Bob Woodhouse conducted brake testing that included front and rear brake line pressure measurements. His data led many to conclude that the rear brake line pressure reduction was unnecessary, since even with the proportioning valve disabled (not “removed”) the front wheels locked first. There are many posts about the procedure and precautions. Examination by several also concluded that the front and rear systems are not hydraulically linked when the proportioning valve is disabled, so that a failure in one system does not affect the other.
With the OEM brake calipers still on the car, there is no benefit to replacing the OEM proportioning valve with an adjustable valve. All valves are pressure-reducing devices, and the rear brake capacity is undersized to start. A first step by many to improve braking has been to simply remove the proportioning valve cup seal to eliminate an undesirable reduction in rear brake effectiveness.
StopTech pioneered a Viper brake system that improved the front-to-rear brake balance but reducing the size of the pistons in the front calipers. The reduced front clamping force allows higher brake pedal application overall, resulting in more rear brake work. Mathematically, the 38mm rear caliper conversion matches the front-to-rear balance by increasing the rear rather than decreasing the fronts. A subtle further difference is that the StopTech configuration, with smaller pistons, reduces total clamping force while the 38mm configuration increases clamping force given the same amount of pedal pressure. For equal braking, a StopTech car would need slightly higher pedal pressure than a 38mm car.
Empirically, even with the proportioning valve disabled, 38mm rear calipers still allow front wheel lockup. (I suspect StopTech owners, even with a disabled proportioning valve, would also experience front wheel lockup.) The rear brake caliper casting allowed for an even larger piston size of 40mm. The braking performance is further improved, and with the proportioning valve disabled, the front wheels still lock first, although now only very slightly before the rears. With the 40mm rear calipers, braking under corner entry can provide an oversteer sensation. Straight line braking under ideal conditions and sticky race tires could provide sufficient forward weight transfer that the greater rear brake capacity overpowers rear wheel loads. In this state of brake “tune,” I advise that disabling the OEM valve or using an adjustable proportioning valve is a driver preference issue. Having said that, I know many are very satisfied with a disabled proportioning valve. This level of performance improvement is exceptionally satisfying, but we should all recognize that it is several iterations away from the manufacturer’s original design.
In summary, the 40mm rear caliper conversion (with the OEM front caliper) provides near-ideal front to rear brake balance and the use or not of the OEM proportioning valve is a driver preference/tuning feature.

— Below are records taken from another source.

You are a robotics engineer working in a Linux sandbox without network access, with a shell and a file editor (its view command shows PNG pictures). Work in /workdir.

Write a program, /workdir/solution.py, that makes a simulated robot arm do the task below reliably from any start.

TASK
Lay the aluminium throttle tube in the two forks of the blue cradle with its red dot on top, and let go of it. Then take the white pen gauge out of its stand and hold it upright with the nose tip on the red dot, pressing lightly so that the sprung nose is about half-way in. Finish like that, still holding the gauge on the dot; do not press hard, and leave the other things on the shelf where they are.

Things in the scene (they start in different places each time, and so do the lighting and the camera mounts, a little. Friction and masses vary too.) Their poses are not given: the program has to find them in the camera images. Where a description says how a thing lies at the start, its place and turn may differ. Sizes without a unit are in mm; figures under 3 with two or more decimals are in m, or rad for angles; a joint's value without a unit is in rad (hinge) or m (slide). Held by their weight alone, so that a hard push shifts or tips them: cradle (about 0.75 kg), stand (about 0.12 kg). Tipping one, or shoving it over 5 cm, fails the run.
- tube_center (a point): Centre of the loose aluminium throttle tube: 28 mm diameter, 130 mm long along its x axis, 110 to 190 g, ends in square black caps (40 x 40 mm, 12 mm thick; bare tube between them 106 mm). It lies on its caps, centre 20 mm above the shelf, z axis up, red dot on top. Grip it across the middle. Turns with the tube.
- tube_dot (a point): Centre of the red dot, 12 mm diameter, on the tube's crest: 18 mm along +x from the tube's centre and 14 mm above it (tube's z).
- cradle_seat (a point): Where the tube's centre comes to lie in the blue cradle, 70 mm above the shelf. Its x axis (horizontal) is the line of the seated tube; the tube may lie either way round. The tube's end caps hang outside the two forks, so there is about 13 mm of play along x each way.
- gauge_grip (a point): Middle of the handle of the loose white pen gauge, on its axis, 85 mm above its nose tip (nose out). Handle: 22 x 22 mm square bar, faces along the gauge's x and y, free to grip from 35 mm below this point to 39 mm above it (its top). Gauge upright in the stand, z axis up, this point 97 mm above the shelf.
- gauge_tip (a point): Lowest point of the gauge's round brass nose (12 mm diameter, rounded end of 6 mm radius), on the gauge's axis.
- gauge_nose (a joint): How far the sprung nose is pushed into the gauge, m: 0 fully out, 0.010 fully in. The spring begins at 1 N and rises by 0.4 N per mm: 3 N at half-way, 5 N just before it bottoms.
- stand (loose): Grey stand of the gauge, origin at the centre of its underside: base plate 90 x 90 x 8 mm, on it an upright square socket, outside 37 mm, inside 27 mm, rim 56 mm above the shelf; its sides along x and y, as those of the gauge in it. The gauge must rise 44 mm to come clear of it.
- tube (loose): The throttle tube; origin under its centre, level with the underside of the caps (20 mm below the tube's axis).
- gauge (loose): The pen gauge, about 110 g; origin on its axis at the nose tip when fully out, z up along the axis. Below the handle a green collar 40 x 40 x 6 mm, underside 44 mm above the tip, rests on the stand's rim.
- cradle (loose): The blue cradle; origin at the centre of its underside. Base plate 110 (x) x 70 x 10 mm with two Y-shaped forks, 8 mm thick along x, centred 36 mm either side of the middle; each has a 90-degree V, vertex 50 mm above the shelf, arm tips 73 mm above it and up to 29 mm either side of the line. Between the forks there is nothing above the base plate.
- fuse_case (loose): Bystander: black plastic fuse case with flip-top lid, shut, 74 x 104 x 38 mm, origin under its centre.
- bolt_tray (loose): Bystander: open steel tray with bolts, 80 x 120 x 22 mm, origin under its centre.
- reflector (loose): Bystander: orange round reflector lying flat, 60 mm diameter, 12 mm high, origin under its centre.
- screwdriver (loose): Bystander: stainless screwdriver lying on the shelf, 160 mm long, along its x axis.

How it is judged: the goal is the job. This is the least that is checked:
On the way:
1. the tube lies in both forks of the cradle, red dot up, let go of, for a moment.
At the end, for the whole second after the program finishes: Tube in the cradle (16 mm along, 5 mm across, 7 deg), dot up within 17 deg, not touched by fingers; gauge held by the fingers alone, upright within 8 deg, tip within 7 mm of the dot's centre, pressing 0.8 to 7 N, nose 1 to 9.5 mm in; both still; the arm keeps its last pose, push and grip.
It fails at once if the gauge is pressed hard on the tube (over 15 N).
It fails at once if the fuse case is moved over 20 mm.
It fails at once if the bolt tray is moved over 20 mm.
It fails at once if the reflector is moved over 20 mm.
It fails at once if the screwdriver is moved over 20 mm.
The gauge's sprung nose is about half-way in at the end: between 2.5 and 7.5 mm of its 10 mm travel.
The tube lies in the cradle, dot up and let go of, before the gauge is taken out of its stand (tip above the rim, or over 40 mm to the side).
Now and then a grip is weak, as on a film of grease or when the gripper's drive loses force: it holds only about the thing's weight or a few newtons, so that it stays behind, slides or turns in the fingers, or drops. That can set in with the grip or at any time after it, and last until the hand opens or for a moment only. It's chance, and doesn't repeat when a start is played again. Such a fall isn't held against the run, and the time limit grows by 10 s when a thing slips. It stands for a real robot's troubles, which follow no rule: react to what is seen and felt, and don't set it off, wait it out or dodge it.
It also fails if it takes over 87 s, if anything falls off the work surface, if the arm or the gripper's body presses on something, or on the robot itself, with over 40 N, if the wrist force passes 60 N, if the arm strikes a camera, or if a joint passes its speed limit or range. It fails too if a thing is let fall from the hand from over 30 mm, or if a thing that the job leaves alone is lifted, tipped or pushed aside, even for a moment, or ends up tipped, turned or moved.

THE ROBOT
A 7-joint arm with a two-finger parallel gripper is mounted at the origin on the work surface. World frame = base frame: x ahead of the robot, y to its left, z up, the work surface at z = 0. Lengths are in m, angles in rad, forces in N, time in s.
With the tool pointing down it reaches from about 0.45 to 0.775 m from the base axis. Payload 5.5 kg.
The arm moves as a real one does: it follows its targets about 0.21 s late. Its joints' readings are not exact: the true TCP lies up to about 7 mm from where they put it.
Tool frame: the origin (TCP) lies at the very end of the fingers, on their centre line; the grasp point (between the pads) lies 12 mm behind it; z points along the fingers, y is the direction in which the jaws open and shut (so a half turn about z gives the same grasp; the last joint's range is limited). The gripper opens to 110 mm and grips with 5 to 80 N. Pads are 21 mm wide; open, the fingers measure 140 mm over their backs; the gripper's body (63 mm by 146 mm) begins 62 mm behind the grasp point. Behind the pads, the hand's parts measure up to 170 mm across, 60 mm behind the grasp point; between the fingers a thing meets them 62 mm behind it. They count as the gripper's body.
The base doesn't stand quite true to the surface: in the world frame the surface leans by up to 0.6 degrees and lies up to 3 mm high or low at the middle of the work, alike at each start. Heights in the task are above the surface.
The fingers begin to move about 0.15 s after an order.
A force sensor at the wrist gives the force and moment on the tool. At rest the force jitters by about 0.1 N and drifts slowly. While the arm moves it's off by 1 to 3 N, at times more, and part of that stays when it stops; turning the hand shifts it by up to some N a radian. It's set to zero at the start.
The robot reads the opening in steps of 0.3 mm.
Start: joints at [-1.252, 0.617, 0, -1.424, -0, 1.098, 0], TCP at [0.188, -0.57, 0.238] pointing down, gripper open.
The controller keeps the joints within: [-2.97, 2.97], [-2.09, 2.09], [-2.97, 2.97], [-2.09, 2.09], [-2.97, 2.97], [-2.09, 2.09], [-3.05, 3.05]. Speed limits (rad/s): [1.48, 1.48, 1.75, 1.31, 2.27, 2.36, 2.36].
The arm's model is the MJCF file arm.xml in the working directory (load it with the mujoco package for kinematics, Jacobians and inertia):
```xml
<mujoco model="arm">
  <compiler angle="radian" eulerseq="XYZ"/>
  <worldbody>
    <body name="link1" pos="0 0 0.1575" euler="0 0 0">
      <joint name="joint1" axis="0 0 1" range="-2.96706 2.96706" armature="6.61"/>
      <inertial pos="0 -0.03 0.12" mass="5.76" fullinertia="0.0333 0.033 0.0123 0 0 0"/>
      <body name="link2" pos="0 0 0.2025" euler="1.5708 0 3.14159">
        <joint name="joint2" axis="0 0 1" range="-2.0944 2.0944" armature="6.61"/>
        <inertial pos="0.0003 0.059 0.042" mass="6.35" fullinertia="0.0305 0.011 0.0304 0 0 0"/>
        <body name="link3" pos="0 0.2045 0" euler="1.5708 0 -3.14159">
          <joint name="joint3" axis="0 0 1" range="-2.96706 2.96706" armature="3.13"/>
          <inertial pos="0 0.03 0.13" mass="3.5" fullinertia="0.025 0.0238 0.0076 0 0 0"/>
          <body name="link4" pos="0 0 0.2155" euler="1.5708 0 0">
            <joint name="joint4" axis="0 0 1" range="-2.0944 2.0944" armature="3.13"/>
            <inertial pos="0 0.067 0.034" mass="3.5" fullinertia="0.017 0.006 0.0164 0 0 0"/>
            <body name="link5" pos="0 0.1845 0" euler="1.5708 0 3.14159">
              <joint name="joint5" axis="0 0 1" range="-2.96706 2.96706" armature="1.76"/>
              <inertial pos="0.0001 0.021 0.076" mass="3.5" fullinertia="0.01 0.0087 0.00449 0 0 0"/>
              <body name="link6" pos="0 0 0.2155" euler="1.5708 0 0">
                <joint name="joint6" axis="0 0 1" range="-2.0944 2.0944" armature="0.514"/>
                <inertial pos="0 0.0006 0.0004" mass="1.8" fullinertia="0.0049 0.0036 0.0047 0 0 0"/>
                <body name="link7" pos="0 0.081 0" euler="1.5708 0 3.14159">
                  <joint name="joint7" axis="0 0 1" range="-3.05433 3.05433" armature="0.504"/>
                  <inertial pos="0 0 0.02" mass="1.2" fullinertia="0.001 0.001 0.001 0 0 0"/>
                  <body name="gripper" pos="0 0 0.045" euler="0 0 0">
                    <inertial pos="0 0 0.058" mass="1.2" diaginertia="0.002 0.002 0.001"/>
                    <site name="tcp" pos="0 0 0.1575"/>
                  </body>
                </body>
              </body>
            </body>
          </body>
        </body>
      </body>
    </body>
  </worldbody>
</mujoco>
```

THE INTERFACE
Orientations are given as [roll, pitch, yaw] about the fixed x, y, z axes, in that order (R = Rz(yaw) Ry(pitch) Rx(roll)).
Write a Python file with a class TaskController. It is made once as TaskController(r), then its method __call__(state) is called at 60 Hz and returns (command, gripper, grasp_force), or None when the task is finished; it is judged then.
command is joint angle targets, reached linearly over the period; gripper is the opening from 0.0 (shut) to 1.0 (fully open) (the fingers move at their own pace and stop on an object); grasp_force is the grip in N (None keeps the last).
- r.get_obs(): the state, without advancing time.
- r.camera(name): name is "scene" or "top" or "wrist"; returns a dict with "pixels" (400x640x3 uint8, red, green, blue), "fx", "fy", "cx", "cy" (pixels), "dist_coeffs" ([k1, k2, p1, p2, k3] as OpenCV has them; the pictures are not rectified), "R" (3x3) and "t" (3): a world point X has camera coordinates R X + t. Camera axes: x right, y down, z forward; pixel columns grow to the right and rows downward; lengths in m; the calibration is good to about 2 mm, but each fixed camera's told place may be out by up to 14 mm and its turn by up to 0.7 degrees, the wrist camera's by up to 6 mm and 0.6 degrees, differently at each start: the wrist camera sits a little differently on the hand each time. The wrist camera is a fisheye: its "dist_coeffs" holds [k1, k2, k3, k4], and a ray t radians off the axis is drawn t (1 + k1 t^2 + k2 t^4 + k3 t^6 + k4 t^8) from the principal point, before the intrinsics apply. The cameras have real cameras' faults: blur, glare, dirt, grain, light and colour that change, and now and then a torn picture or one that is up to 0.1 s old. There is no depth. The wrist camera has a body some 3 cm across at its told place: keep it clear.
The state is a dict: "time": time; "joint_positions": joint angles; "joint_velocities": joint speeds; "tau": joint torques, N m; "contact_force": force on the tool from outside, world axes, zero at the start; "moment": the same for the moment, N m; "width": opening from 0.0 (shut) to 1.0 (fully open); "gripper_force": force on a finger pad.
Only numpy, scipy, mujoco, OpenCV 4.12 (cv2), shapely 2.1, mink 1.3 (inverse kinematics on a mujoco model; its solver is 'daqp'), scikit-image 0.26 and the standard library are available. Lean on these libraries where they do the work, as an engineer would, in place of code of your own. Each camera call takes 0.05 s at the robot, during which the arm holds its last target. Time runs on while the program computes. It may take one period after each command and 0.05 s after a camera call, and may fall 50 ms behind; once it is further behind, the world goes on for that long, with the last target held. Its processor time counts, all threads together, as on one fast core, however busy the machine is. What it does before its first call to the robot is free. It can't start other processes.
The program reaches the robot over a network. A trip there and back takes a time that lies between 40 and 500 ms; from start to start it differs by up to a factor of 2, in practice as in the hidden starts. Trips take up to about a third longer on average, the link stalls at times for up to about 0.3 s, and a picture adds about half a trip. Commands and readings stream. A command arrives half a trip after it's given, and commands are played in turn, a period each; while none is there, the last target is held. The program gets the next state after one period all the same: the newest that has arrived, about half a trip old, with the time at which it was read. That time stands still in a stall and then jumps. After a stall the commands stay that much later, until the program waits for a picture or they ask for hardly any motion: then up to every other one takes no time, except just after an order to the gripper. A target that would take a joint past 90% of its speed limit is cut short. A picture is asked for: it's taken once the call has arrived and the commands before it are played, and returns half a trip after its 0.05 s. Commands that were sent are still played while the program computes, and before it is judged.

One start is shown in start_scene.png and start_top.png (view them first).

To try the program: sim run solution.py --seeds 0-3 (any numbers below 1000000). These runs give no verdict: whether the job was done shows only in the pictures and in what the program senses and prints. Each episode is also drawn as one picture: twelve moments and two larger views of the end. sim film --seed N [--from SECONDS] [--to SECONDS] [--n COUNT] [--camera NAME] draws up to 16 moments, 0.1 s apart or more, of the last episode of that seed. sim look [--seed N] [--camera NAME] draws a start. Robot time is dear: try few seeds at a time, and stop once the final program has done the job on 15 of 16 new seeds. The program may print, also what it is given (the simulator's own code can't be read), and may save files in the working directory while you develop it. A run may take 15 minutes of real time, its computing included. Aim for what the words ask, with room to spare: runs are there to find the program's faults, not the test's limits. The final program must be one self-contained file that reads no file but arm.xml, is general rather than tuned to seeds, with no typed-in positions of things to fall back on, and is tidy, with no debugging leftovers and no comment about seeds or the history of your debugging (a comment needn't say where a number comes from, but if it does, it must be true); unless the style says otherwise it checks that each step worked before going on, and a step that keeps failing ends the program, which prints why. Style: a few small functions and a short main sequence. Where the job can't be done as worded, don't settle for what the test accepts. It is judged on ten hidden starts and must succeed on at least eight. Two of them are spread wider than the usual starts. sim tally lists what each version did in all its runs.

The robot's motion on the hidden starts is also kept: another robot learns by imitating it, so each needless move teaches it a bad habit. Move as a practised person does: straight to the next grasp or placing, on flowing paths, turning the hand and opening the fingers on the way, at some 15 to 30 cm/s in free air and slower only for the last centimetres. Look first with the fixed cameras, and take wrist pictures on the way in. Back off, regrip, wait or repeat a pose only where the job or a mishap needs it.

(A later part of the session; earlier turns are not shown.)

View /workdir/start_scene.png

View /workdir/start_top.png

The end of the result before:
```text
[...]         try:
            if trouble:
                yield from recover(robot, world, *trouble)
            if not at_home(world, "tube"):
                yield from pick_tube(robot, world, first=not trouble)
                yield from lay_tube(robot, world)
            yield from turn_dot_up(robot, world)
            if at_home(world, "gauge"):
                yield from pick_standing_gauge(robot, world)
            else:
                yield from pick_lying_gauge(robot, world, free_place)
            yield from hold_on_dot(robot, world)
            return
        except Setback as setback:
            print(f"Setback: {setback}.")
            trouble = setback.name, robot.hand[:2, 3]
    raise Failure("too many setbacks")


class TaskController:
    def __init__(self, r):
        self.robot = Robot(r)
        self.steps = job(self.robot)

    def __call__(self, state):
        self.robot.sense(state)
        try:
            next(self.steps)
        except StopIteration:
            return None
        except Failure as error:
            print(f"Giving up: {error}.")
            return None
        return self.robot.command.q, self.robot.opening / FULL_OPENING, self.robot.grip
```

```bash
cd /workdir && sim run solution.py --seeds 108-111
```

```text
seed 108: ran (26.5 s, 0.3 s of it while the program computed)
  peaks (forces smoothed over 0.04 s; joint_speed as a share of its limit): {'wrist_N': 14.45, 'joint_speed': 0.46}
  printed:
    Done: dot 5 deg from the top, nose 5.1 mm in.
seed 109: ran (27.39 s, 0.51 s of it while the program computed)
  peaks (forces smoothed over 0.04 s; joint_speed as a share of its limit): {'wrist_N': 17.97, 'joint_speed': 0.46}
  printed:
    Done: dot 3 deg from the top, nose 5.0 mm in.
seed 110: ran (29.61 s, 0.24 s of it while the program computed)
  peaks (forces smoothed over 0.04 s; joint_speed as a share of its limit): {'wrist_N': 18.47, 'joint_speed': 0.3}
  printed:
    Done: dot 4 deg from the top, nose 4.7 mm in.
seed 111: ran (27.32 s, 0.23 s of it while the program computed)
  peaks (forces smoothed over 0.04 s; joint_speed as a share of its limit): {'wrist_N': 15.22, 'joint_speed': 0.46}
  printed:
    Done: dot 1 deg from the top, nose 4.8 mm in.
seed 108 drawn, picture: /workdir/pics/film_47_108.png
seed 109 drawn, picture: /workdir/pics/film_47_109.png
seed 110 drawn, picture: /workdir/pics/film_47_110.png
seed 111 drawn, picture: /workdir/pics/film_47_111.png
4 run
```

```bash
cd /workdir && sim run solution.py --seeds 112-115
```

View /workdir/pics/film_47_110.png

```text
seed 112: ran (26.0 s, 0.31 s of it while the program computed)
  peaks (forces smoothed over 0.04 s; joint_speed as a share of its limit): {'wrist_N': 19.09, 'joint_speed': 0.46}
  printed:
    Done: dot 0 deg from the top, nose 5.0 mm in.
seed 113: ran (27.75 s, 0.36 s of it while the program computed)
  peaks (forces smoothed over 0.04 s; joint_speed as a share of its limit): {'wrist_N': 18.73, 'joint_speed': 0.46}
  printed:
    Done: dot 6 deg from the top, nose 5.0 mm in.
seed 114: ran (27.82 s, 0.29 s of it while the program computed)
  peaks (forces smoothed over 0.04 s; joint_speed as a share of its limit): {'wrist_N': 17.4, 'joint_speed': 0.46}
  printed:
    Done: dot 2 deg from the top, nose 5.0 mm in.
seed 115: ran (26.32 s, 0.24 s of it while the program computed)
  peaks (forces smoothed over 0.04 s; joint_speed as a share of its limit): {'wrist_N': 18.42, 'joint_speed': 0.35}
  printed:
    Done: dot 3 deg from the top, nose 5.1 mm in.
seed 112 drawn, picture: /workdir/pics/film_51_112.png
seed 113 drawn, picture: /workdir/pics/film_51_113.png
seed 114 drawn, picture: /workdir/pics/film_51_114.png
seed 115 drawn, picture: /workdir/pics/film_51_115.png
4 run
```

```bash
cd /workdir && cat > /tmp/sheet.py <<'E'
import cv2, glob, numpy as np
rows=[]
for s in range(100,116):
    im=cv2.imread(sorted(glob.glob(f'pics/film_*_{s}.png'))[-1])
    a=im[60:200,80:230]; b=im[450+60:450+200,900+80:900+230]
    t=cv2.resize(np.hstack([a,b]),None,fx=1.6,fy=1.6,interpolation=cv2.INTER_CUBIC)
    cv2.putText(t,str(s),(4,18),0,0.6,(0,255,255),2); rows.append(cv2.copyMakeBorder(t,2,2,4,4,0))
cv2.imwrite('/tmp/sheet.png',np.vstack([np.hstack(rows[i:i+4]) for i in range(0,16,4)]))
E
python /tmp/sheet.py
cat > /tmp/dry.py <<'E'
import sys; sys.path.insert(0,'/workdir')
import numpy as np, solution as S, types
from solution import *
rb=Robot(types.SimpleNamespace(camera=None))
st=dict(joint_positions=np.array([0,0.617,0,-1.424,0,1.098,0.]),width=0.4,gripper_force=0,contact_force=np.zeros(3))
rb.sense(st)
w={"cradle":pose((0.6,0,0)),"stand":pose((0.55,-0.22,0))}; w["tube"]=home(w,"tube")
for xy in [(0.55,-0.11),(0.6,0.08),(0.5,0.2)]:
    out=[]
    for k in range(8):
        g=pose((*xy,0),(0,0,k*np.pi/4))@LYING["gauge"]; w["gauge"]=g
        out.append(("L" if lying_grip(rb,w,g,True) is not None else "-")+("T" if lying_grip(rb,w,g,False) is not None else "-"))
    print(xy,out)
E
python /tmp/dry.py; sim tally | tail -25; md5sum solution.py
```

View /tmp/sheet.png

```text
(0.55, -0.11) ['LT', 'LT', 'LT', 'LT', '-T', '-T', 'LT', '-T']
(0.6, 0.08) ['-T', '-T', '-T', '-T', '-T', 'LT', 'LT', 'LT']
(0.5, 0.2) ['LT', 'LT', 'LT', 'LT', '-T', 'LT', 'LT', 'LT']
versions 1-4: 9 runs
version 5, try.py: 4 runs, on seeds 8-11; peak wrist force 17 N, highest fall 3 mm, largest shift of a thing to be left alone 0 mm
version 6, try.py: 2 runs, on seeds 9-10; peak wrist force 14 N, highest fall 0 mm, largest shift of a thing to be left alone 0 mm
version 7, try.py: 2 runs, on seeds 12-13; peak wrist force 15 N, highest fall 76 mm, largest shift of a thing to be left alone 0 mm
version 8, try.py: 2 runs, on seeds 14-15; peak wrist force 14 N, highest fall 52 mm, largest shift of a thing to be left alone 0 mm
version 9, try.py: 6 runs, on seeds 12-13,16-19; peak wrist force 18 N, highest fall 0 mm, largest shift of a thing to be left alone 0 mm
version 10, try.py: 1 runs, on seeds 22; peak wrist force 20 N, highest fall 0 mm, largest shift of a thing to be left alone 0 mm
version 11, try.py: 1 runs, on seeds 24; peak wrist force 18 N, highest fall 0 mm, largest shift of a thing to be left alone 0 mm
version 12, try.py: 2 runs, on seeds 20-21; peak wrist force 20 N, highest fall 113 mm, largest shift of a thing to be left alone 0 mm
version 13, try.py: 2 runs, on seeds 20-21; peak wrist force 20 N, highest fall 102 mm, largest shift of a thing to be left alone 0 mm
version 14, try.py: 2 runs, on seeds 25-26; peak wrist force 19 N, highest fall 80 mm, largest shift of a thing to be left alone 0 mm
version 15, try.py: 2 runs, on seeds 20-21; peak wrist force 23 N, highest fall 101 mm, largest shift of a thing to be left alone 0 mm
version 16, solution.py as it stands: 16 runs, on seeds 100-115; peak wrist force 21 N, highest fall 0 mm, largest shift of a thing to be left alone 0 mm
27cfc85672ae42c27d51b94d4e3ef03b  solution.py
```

A rear brake larger than a 40mm rear caliper certainly will require an adjustable proportioning valve; an example is the 2001-02 ABS system that uses the same front caliper and a 43mm rear caliper. In this car, the ABS dynamically adjusts brake line pressure to the “oversized” rear brakes to prevent rear wheel lockup. Larger than a 43mm single piston or going to multiple piston calipers is greatly increasing the overcapacity. (See the thread in Performance Modifications if you have input on the benefits of large rear calipers.)
If you’re still awake, did I answer the question?